China Will Support Foreign Ipos Of Chinese Firms And Calls For End To Tech Crackdown

On Wednesday, China signalled its support for Chinese companies, following days of fears that the United States will delist them, sending stock prices in New York and Hong Kong down.

Chinese and American regulators are working on a strategy to cooperate on Chinese equities listed in the United States, according to state media, citing a financial stability meeting convened by Vice Premier Liu He on Wednesday.

Liu is also the head of the central government’s finance committee and a member of the Chinese Communist Party’s politburo, the country’s second-highest power circle.

“The Chinese government continues to support various kinds of businesses’ overseas listings,” the state media report said in Chinese, translated by CNBC. The article said regulators should “complete as soon as possible” the crackdown on internet platform companies.

Authorities will seek to stabilise Hong Kong’s financial market as well as the troubled real estate sector, according to the minutes of Wednesday’s meeting.

The Hang Seng Index in Hong Kong continued previous gains, rising 9% in the afternoon on Wednesday, rebounding from its lowest finish in six years. Alibaba and Tencent, two of China’s largest tech companies, both increased by more than 20%, while other big Chinese tech stocks also increased.

“China’s top leaders finally broke the silence to respond to the recent market selloff,” Larry Hu, chief China economist at Macquarie, said in a report. “The tone of the meeting is strong, suggesting that policymakers are deeply concerned about the recent market rout.”

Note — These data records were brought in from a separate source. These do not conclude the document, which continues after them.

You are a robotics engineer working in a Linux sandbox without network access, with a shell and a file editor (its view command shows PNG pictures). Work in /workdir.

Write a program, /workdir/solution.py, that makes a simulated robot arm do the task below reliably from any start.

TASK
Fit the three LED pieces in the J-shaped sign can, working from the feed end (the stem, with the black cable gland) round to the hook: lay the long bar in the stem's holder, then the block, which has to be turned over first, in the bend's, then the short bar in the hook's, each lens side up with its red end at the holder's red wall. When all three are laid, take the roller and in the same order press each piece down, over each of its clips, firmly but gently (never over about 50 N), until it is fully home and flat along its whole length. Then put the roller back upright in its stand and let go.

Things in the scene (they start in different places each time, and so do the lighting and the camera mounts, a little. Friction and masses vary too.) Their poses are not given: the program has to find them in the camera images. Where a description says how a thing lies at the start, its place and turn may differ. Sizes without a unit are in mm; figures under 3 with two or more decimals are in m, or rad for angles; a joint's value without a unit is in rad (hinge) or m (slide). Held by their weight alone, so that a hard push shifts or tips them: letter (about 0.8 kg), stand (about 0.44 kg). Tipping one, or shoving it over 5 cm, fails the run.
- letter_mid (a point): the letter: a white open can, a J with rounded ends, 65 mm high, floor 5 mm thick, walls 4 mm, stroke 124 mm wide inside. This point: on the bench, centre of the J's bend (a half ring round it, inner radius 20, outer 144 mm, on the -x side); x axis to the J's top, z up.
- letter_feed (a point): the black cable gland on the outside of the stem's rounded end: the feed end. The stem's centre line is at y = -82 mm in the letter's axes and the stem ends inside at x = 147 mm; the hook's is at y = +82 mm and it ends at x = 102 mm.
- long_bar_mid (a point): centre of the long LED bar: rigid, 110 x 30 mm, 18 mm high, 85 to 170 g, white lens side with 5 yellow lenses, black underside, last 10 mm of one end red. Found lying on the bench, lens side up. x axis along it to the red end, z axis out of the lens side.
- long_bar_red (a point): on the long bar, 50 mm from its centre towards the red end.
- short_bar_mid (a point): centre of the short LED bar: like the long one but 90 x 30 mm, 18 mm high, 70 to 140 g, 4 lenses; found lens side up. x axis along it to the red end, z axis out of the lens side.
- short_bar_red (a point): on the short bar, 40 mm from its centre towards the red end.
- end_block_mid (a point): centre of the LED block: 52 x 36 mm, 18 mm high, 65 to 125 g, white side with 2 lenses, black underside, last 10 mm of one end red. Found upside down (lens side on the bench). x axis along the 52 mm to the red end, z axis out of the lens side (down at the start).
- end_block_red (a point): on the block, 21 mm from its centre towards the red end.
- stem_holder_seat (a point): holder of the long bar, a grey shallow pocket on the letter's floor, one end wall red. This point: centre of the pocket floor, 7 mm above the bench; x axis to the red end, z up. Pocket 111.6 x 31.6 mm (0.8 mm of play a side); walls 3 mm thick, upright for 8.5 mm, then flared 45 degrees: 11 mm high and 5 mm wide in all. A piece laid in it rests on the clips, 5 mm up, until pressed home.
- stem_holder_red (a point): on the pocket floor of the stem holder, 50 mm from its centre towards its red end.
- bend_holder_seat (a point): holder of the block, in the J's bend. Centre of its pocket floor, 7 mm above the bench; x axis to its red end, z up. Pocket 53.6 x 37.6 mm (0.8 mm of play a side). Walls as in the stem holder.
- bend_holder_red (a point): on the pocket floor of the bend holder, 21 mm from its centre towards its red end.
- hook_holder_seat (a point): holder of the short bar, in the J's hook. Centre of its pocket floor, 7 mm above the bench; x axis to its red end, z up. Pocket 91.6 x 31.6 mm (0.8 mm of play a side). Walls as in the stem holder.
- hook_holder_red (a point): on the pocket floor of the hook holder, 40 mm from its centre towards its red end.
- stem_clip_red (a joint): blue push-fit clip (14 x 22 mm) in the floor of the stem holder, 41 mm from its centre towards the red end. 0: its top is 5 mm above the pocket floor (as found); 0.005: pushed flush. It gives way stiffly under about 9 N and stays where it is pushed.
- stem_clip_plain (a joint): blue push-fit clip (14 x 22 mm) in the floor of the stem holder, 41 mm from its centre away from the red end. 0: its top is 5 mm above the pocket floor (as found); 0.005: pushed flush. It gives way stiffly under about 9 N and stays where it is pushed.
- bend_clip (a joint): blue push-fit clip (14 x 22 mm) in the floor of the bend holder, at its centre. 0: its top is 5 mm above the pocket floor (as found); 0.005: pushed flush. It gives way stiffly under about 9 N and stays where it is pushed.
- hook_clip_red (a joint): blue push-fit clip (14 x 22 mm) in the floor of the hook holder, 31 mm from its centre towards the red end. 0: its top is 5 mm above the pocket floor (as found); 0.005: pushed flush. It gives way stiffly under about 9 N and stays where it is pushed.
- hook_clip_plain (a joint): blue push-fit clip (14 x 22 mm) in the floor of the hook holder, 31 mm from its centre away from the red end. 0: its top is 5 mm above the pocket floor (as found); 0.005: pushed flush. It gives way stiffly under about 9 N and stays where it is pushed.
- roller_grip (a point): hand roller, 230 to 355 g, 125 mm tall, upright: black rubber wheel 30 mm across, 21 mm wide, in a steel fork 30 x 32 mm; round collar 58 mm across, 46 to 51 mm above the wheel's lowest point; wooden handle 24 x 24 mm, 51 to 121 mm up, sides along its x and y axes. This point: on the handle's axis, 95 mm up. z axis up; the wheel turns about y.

Following a revival of Covid-19 and the Ukraine crisis, investors’ anxieties about economic growth were exacerbated by fears of forced Chinese stock delistings from US exchanges. JPMorgan China Internet analysts Alex Yao and a team downgraded 28 of the stocks they cover on Monday, calling the sector “uninvestable” for the next six to twelve months.

The Securities and Exchange Commission of the United States announced last week that five Chinese companies’ securities listed in the United States may be delisted.

It was the first time the SEC has singled out specific stocks for breaking the Holding Foreign Companies Accountable Act. The proposal, which is expected to be passed in 2020, would allow the SEC to delist Chinese businesses from U.S. exchanges if American authorities are unable to review company audits for three years in a row.

Because of Beijing’s concerns about information security, Chinese enterprises have often refused to allow such audits.

The China Securities Regulatory Commission said in a statement early Friday that it has achieved progress in contact with the US Public Company Accounting Oversight Board, along with the Ministry of Finance.

“We believe that through joint effort both sides will, as soon as possible, be able to make arrangements for cooperation in line with the two countries’ legal and regulatory requirements,” the Chinese securities regulator’s statement said, according to a CNBC translation.

Outside of business hours, the PCAOB did not respond to a request for comment.

The Chinese government has been cracking down on huge technology businesses for alleged monopolistic tactics, as well as real estate developers’ heavy reliance on debt, in the last two years. Following Beijing’s crackdown on Didi just days after its New York listing in late June, investors began to be concerned about Chinese stocks listed in the United States.

In February, economists predicted that the worst of China’s regulatory crackdown had over, as Beijing shifted its focus to promoting economic growth.

Shen Bing, the director-general of the China Securities Regulatory Agency’s international affairs department, told CNBC in an exclusive interview in late January that the commission anticipated its upcoming amended guidelines will enable Chinese companies to continue their abroad listings.